Проснувшись к вечеру, они не вставали с постели, ни ночью, ни весь следующий день. Федор рассказывал о войне, о том, что потерял отца, о том, что его мать болеет, и живет в Париже. Он показал ей родовой клинок, и образ Богородицы. Глаза девушки оставались серыми, спокойными, будто подернутыми туманом. Мать научила Федора играть на гитаре, он привез инструмент в Берлин. На вечеринках, в театрах, он пел русские романсы, красивым, низким баритоном. Они с Анной говорили на немецком языке, русский ей знать было неоткуда. Не удержавшись, Федор сыграл ей, как он сказал, не романс, а просто стихи. Он прочел их в эмигрантской газете, и подобрал музыку.
Анна сидела на кровати, обхватив обнаженные колени руками. Глаза девушки заблестели, будто она хотела заплакать, и не могла.
Лимузин, наконец-то, вырвался на Елисейские поля. Федор пробормотал:
– Неделя, всего неделя, тринадцать лет назад. Я ее звал, моя маленькая.

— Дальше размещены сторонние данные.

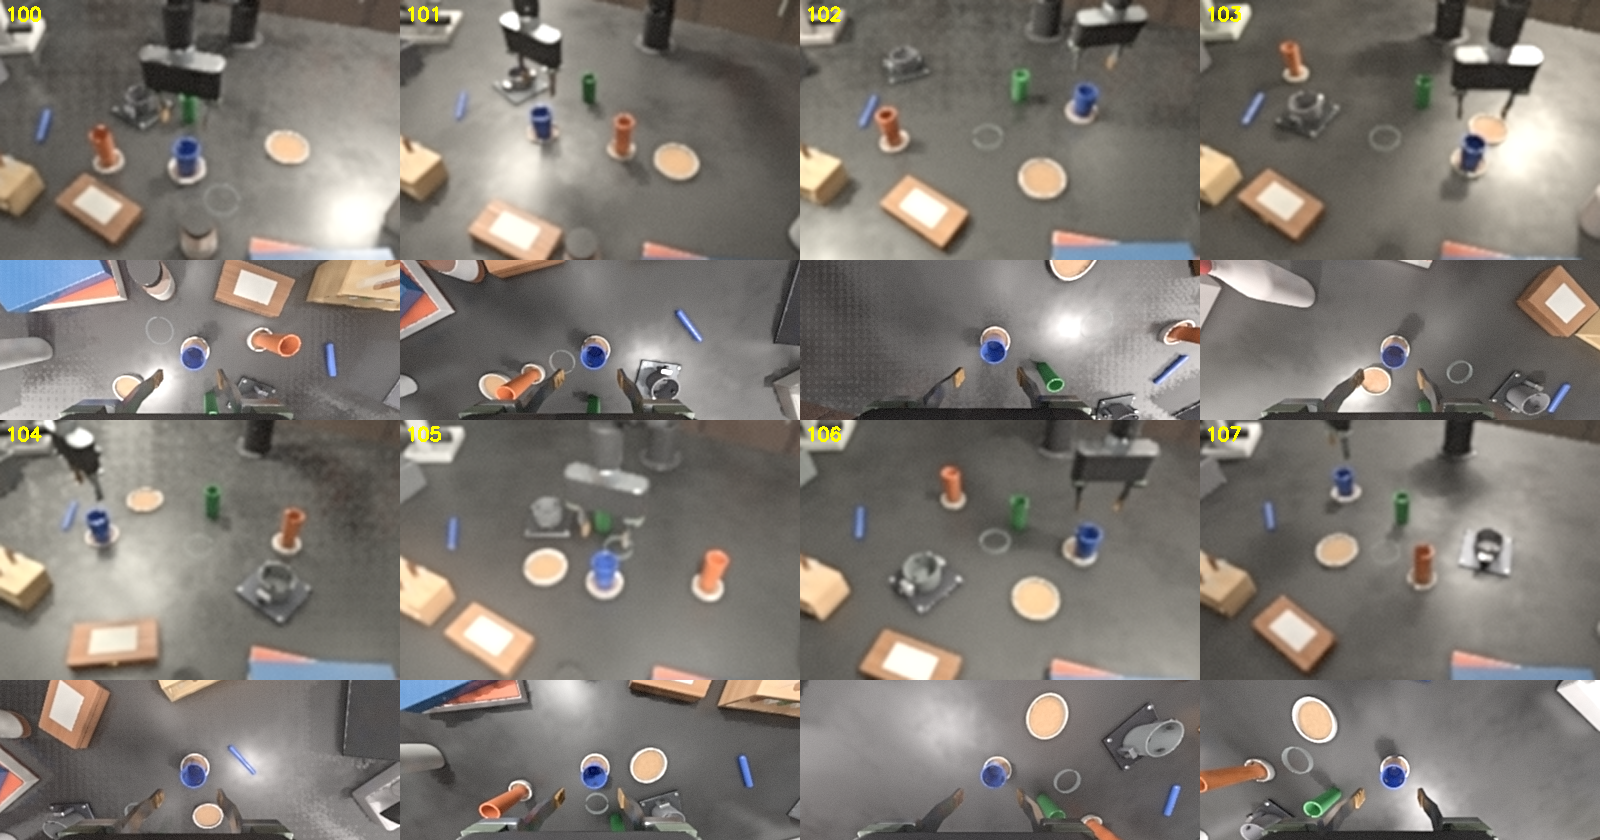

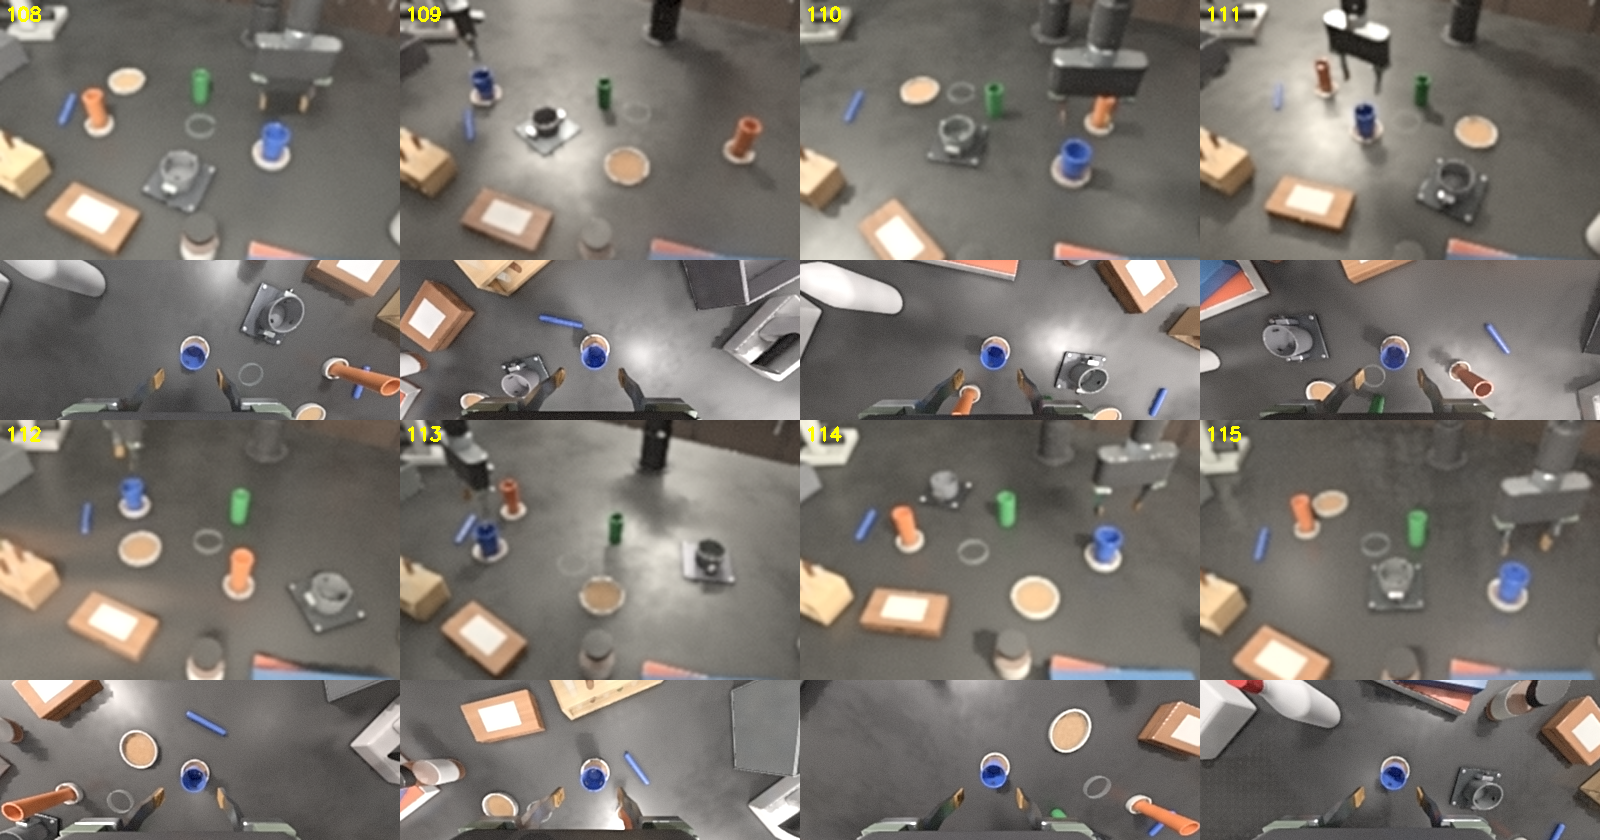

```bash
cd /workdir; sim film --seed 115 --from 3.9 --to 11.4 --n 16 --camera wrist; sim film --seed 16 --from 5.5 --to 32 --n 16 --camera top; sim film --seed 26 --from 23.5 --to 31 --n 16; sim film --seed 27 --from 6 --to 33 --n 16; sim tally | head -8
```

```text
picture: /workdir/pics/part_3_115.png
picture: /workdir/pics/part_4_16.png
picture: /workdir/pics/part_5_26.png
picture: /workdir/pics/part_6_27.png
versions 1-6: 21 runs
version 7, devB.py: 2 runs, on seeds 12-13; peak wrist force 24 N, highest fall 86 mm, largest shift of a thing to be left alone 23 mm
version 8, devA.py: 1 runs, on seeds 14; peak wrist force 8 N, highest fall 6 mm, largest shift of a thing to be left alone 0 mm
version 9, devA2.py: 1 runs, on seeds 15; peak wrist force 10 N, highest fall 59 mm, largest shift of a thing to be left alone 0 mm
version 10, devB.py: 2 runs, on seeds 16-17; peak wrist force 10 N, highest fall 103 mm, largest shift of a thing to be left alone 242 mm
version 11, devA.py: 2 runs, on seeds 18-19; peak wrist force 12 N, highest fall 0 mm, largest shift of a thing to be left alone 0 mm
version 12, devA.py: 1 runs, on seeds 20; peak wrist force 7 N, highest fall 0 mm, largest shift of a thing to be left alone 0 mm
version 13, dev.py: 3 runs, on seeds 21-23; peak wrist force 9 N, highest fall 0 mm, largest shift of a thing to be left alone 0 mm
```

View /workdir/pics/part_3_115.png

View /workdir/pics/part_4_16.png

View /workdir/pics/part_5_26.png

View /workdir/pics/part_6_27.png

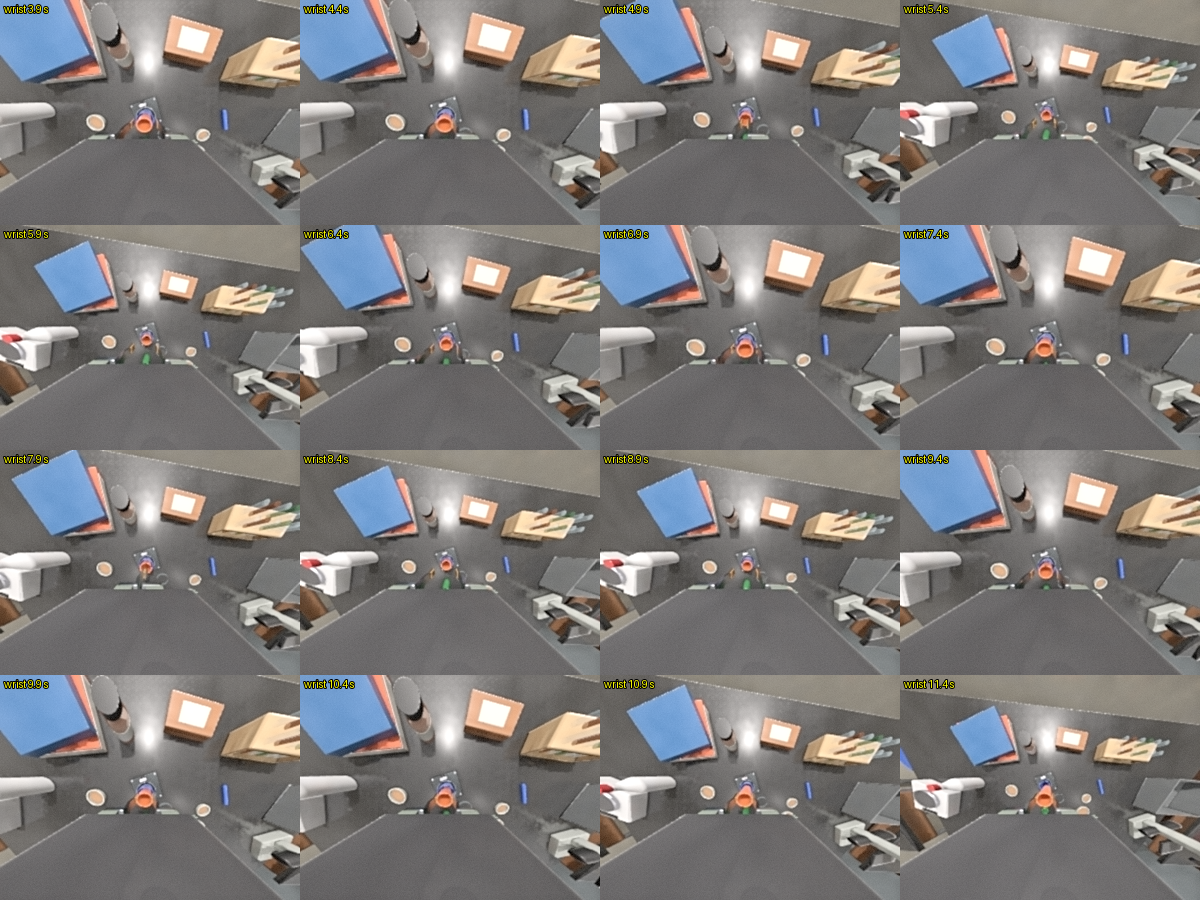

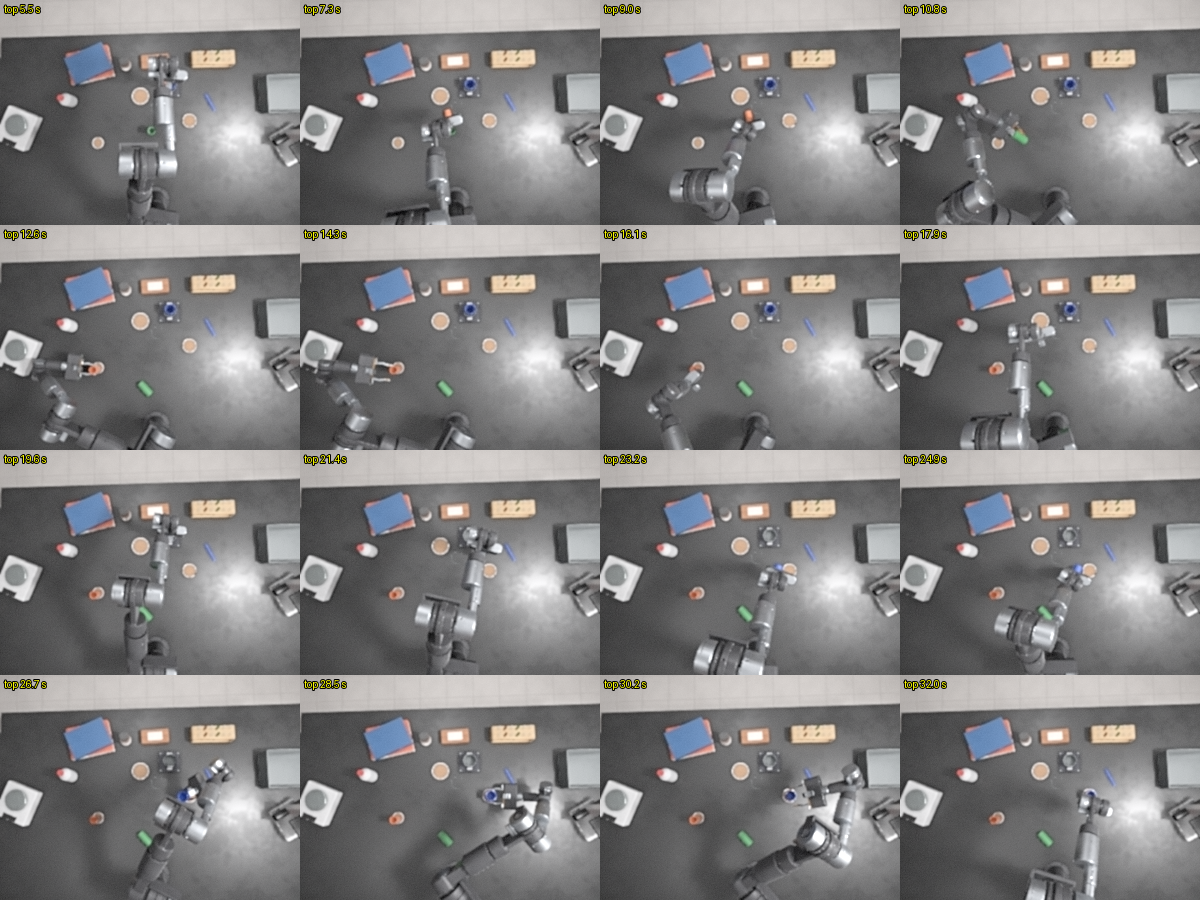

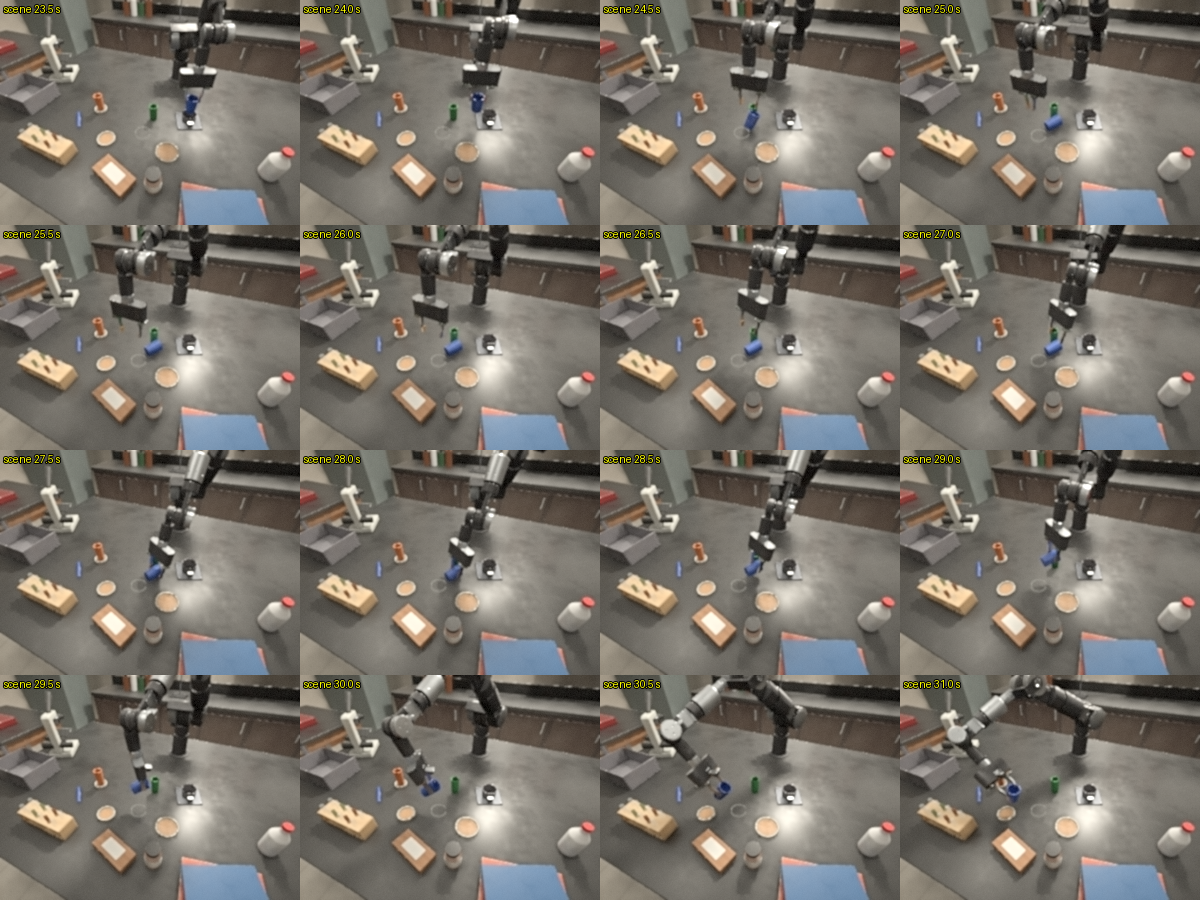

Она высокой была, мне, конечно, не вровень, – в Федоре было больше двух метров роста, – но все равно…, – он вздохнул:
– Брехта я ей тоже читал, о Ханне Каш. Она тоже была Анна. Может быть, и не Анна, но я об этом никогда не узнаю…, – он брал ее лицо в ладони, розовые губы улыбались. Он шептал:
Ловко прижавшись к обочине тротуара, Федор отдал ключи мальчику в форменной курточке, выбежавшему из высоких, стеклянных дверей кабаре, навстречу лимузину. Моросил дождь, пахло гарью, над Парижем собрались серые, тяжелые тучи. Когда он прощался с матерью, Жанна перекрестила его. Склонив рыжую голову, Федор поцеловал медленно слабеющие, немного дрожащие пальцы.
– Я Анне предложение делал, – он смотрел на мокрые деревья, на толпу под зонтиками, на яркие афиши голливудских фильмов, – отдал крестик. Я хотел, чтобы мы всегда были вместе, как у Брехта:
– Одна с ним душа и плоть…, Брось, Федор Петрович, никогда такого не случится…, – он шагнул в ярко освещенный, увешанный афишами, вестибюль. Стряхнув капли воды с рыжих волос, Федор расстегнул пальто.
Метрдотель ждал его у входа в зал. Федор мог получить стол в лучших ресторанах города, только подняв телефонную трубку, но сейчас его приглашал кузен.
– Все равно, – смешливо подумал он, – шампанское не помешает. Момо его любит, я помню, – он, несколько раз звал Пиаф на вечеринки.
– Начнем с пяти бутылок, – Федор прошел в заботливо распахнутую дверь, – потом посмотрим. Икры, водки, как обычно…, – метрдотель почтительно, кивнул.
– И да воздаст ей Господь, – пронеслось у него в голове:
– Пусть будет счастлива, где бы она ни была. Я никогда ее не забуду…., – Федор помахал кузену, сидящему с Оруэллом. Поправил шелковый галстук с бриллиантовой булавкой, он пошел к столику, пробираясь между танцующими парами.
После закусок и шампанского принесли петуха в вине. Они заказали бордо, речь зашла о статье Мишеля в L’Humanite.
– Это не в первый раз, – почти весело сказал Федор, – гитлеровские газеты меня полоскали, вместе со школой Баухауса.
Он взял золотой портсигар:
– Для меня честь быть упомянутым в одном параграфе с моим учителем. Архитектура до сих пор дело цеховое, как в средние века. С тех времен мало что изменилось, – Федору, неожиданно, понравилось говорить с Оруэллом. Они обсуждали судебные процессы в Советском Союзе. Оруэлл пожал плечами:
– Большевики не выполнили обещаний. Вместо бесклассового общества, которое предполагалось построить, возник новый, правящий класс, более безжалостный и беспринципный. Наполовину гангстеры, наполовину патефоны, – презрительно добавил писатель, – они только могут, как шарманка, повторять сталинскую ложь…, – он внимательно оглядел Федора:
– Вы, мистер Корнель, как я понимаю, в Россию не собираетесь.
– Я оттуда еле вырвался, шестнадцать лет назад, – отозвался Воронцов-Вельяминов, – во время гражданской войны я даже в плен к ним попал. Правда, всего на два дня. Меня на расстрел водили, – он вспомнил запах черемухи, жаркую, июньскую ночь на Кубани.